Finding acceleration of a skier on parabola

[Raghav Gupta]

Homework Statement

A skier travels with a constant speed of 6 m/s along a parabolic path y= x²/20. Find the acceleration of the skier when he is at (10,5). Neglect the size of skier.

Homework Equations

dy/dx is slope of parabola.
In a straight line if body has distance covered=x, then velocity (v) = dx/dt and acceleration = dv/dt
Radial acceleration is v²/R where R is radius.

The Attempt at a Solution

Slope is 2x/20= x/10.
For straight line determining acceleration is easy but how about this curve case?

 

[BvU]

For a straight line it is indeed very easy: constant speed means zero acceleration !
For a curved trajectory I would think the tangential acceleration at constant speed is zero, so I agree your v²/R is the right answer for this exercise. v is known, so all that remains is to find R at (10,5). We need some equation for that. Any ideas ?

 

[Raghav Gupta]

so all that remains is to find R at (10,5). We need some equation for that. Any ideas ?

I saw a unusual formula. From where it has come I don't know.
Can you help on that?
$\frac{1}{R}$ =$\frac{d^2y/dx^2}{[1+(dy/dx)^2]^{3/2}}$

 

[BvU]

I can help on where it comes from: a simple google search brings us here :)

 

[Raghav Gupta]

I can help on where it comes from: a simple google search brings us here :)

Thanks, But in the link only formula is given with some description.
Can you provide a derivation of it by some link or by yourself?

 

[BvU]

Yes. Google "radius of curvature equation derivation" and end up here or here. :) I like the second one.

 

[Raghav Gupta]

I also liked the second link.:) Gave the derivation in a nice way. Now the question could be solved by plugging in values in formula .
Only one question that remains is that how according to second link you have provided Curvature or kappa is inverse of radius?

 

[BvU]

Curvature is the better word, I suppose. We associate radius with a circle. They show k = 1/R on page 5.

 

[ehild]

You can solve the problem by yourself, by applying the chain rule.
The equation of the path is given, y=x²/20
You know that the components of the velocity are the time-derivatives of the coordinates. v_x=dx/dt, v_y=dy/dt. Apply chain rule to find v_y in terms of v_x: v_y=2x/20 dx/dt = x/10 v_x.
The magnitude of the velocity is given |v|=6, so v_x²+v_y²=36. Find vx in terms of x from here.
Once you know v_x and v_y , apply the chain rule again to derive the components of acceleration. Substitute the given coordinates and find the magnitude.

 

[Raghav Gupta]

Curvature is the better word, I suppose. We associate radius with a circle. They show k = 1/R on page 5.

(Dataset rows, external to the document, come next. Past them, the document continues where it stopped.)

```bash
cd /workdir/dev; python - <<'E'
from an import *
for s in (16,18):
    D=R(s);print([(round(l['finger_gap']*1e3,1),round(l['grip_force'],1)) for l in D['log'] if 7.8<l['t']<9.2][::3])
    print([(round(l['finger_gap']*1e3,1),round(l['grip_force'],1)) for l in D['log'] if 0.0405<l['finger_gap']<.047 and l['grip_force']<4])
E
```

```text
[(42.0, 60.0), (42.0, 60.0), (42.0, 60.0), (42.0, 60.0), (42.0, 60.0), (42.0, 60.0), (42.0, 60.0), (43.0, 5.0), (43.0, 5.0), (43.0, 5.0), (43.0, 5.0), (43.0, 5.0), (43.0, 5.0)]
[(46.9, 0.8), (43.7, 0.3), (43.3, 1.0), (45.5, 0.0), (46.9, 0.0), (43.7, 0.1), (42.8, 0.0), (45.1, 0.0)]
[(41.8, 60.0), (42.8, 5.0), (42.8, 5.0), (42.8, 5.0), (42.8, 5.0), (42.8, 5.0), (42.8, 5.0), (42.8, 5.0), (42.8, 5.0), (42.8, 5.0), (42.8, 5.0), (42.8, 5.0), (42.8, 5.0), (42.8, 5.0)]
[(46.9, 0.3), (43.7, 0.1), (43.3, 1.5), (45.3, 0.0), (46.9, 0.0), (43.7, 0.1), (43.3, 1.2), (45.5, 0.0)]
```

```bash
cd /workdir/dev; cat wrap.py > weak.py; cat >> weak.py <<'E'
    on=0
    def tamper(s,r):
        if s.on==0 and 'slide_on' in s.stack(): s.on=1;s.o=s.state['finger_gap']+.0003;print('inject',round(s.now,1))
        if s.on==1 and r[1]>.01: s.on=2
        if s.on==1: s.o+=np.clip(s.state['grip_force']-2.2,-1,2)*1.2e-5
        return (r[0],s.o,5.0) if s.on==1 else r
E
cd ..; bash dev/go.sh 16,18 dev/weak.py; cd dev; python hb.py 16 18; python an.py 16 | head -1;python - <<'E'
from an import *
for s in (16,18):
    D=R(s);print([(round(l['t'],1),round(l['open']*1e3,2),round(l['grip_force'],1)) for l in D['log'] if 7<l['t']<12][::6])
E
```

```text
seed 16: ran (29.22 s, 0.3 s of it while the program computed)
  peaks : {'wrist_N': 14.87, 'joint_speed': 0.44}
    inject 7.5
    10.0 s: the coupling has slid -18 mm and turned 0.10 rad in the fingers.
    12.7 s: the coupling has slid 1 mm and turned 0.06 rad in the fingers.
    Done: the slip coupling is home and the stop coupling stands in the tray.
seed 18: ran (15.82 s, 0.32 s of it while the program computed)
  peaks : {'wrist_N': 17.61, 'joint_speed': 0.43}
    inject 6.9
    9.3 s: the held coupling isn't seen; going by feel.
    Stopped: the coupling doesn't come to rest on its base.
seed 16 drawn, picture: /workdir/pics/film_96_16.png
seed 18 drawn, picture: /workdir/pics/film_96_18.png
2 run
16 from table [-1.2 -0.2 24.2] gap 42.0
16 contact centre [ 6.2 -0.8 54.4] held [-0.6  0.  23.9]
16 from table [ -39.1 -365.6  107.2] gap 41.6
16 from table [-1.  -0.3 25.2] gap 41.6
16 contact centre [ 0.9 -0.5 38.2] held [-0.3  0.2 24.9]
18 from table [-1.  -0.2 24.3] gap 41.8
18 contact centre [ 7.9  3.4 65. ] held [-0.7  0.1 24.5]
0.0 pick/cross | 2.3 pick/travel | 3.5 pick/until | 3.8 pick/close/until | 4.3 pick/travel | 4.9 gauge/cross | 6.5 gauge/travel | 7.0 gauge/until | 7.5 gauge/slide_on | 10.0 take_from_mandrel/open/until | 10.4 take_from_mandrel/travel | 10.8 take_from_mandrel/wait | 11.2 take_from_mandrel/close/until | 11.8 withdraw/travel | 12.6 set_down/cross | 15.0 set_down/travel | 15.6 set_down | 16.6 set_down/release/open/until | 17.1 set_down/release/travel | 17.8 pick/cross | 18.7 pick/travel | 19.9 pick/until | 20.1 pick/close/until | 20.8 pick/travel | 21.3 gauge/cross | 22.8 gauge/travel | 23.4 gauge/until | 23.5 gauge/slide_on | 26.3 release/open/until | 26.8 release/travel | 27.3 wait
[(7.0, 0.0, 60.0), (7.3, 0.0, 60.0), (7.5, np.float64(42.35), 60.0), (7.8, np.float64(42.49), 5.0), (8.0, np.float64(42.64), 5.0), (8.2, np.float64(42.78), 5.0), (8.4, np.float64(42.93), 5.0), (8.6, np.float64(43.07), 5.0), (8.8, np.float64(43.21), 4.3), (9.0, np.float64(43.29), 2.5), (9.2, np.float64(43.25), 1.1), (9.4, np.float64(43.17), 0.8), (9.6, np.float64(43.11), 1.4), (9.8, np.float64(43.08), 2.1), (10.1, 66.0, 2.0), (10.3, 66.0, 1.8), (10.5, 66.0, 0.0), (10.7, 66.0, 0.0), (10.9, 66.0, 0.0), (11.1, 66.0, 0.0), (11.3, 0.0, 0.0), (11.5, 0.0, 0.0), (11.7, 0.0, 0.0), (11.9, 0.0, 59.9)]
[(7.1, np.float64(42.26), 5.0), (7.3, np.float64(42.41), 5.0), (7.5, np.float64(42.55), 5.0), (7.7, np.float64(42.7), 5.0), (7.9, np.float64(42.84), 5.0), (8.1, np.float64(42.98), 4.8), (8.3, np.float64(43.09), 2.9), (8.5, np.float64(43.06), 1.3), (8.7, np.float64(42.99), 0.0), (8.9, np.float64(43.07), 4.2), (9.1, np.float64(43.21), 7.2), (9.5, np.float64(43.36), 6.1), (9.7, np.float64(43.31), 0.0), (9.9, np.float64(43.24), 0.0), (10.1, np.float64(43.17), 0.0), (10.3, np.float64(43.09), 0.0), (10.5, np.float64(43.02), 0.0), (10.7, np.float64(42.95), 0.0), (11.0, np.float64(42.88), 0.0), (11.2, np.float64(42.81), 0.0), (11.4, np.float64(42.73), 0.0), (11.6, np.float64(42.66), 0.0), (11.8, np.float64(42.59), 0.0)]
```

Thanks BvU for giving wonderful link for derivation of curvature by differential geometry.

You can solve the problem by yourself, by applying the chain rule.
The equation of the path is given, y=x²/20
You know that the components of the velocity are the time-derivatives of the coordinates. v_x=dx/dt, v_y=dy/dt. Apply chain rule to find v_y in terms of v_x: v_y=2x/20 dx/dt = x/10 v_x.
The magnitude of the velocity is given |v|=6, so v_x²+v_y²=36. Find vx in terms of x from here.
Once you know v_x and v_y , apply the chain rule again to derive the components of acceleration. Substitute the given coordinates and find the magnitude.

Thanks ehild for showing me another way.
Though it is a lengthy method comparing with curvature formula
but is elegant because I think many do not know the curvature formula by differential geometry.